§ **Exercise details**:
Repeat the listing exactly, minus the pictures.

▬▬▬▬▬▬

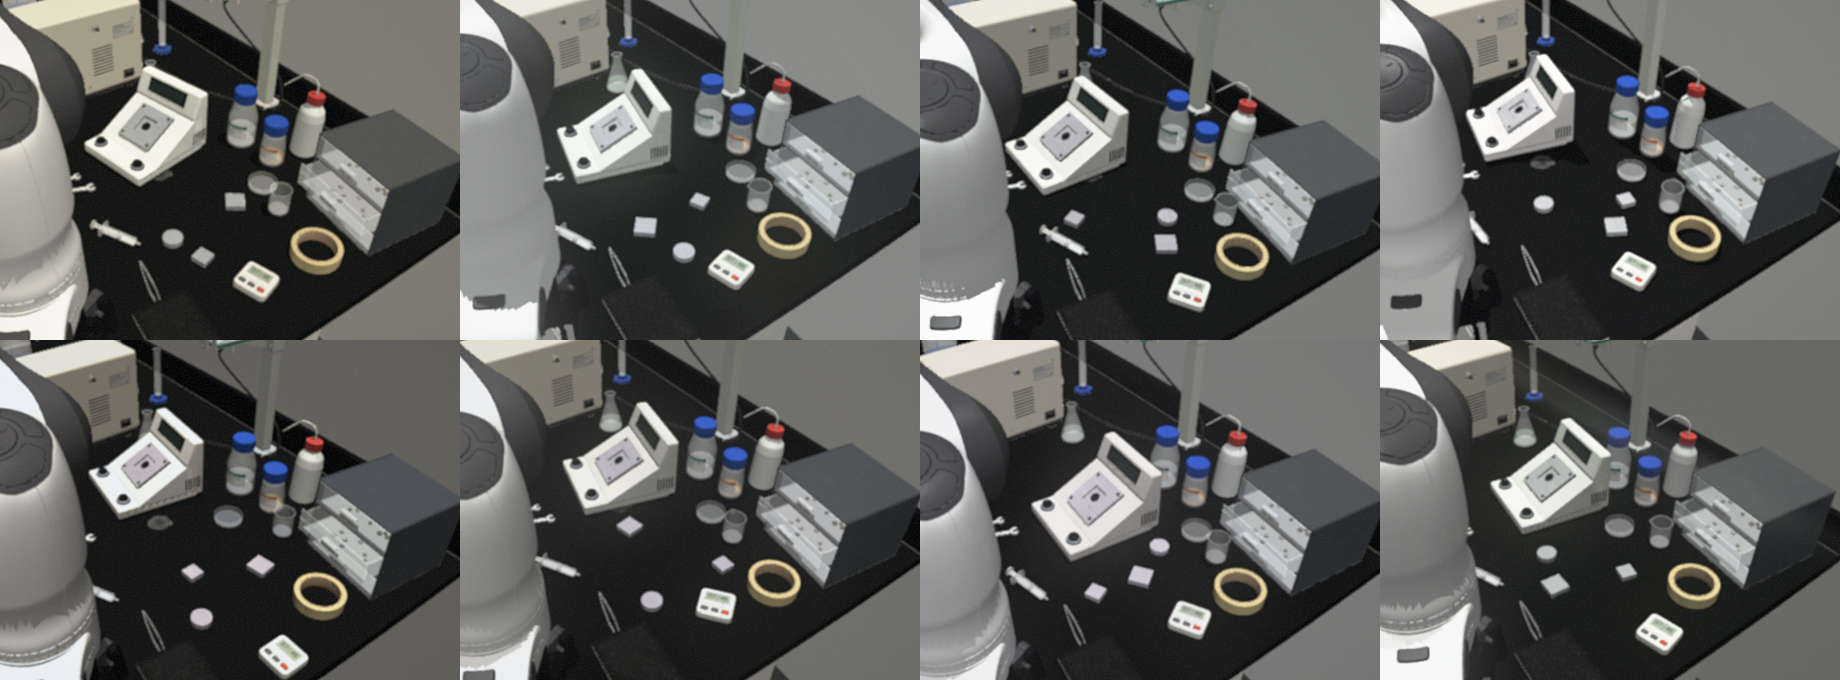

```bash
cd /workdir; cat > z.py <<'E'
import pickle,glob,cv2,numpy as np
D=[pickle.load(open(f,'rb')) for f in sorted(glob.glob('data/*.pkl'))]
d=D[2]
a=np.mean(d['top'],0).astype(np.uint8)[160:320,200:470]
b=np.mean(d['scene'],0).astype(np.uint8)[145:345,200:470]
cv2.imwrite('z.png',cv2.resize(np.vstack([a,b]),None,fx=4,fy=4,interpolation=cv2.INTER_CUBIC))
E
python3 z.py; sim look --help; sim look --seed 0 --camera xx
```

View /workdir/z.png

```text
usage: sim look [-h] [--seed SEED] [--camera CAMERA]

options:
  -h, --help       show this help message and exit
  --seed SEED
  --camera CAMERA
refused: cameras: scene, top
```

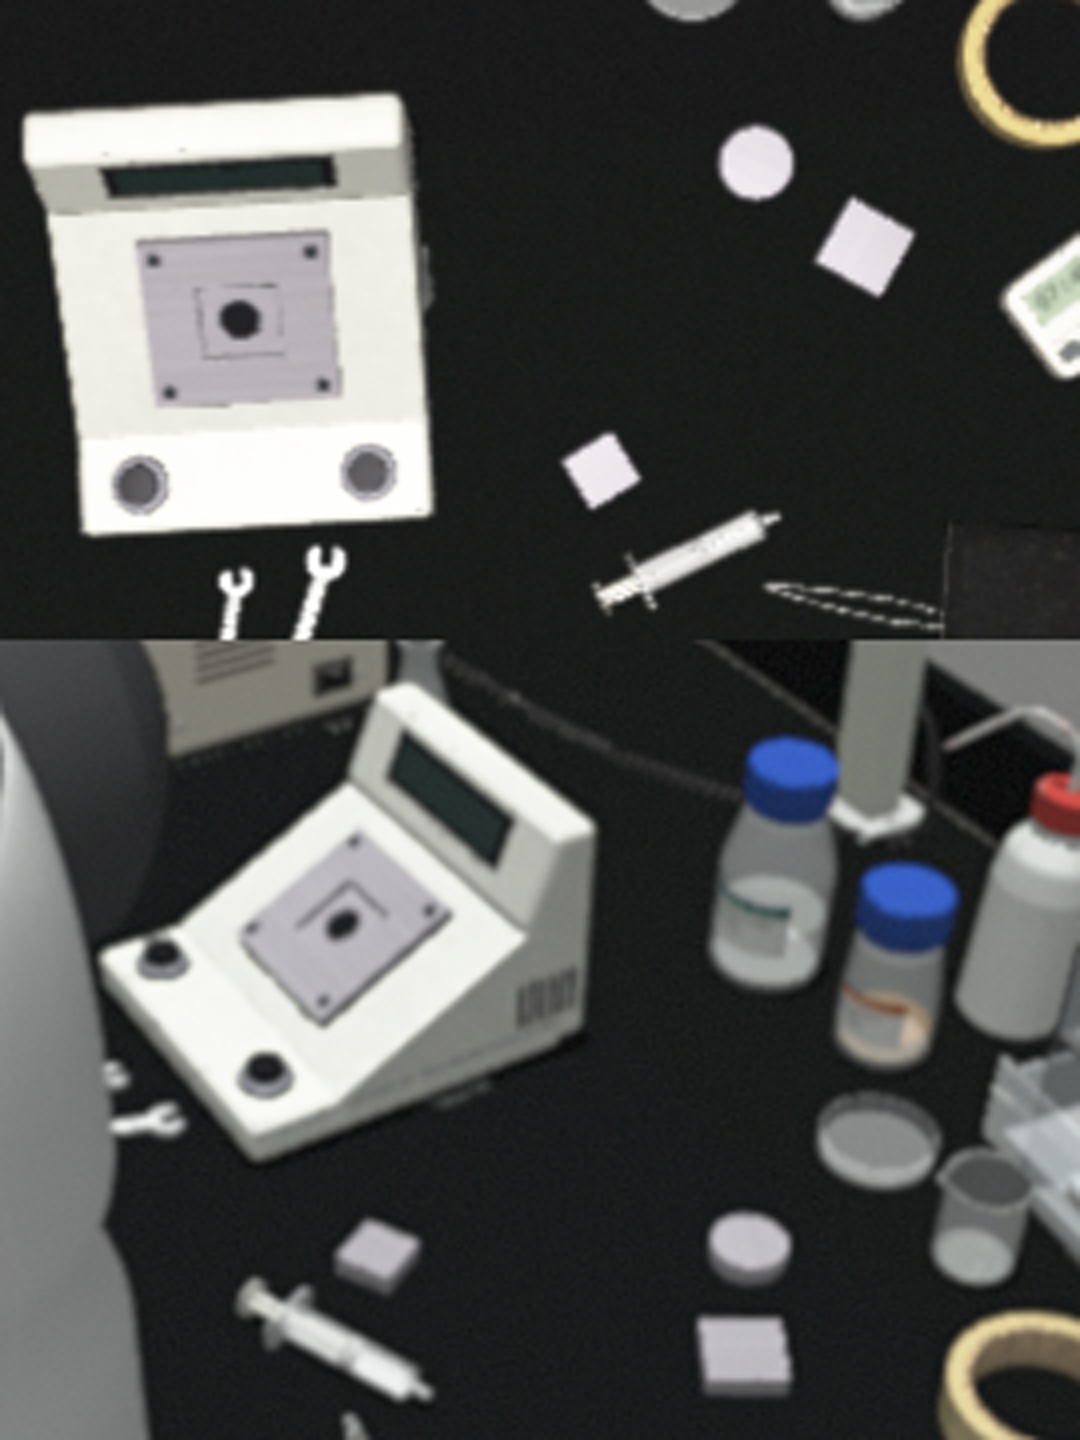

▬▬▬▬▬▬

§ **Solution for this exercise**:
```bash
cd /workdir; cat > z.py <<'E'
import pickle,glob,cv2,numpy as np
D=[pickle.load(open(f,'rb')) for f in sorted(glob.glob('data/*.pkl'))]
d=D[2]
a=np.mean(d['top'],0).astype(np.uint8)[160:320,200:470]
b=np.mean(d['scene'],0).astype(np.uint8)[145:345,200:470]
cv2.imwrite('z.png',cv2.resize(np.vstack([a,b]),None,fx=4,fy=4,interpolation=cv2.INTER_CUBIC))
E
python3 z.py; sim look --help; sim look --seed 0 --camera xx
```

View /workdir/z.png

```text
usage: sim look [-h] [--seed SEED] [--camera CAMERA]

options:
  -h, --help       show this help message and exit
  --seed SEED
  --camera CAMERA
refused: cameras: scene, top
```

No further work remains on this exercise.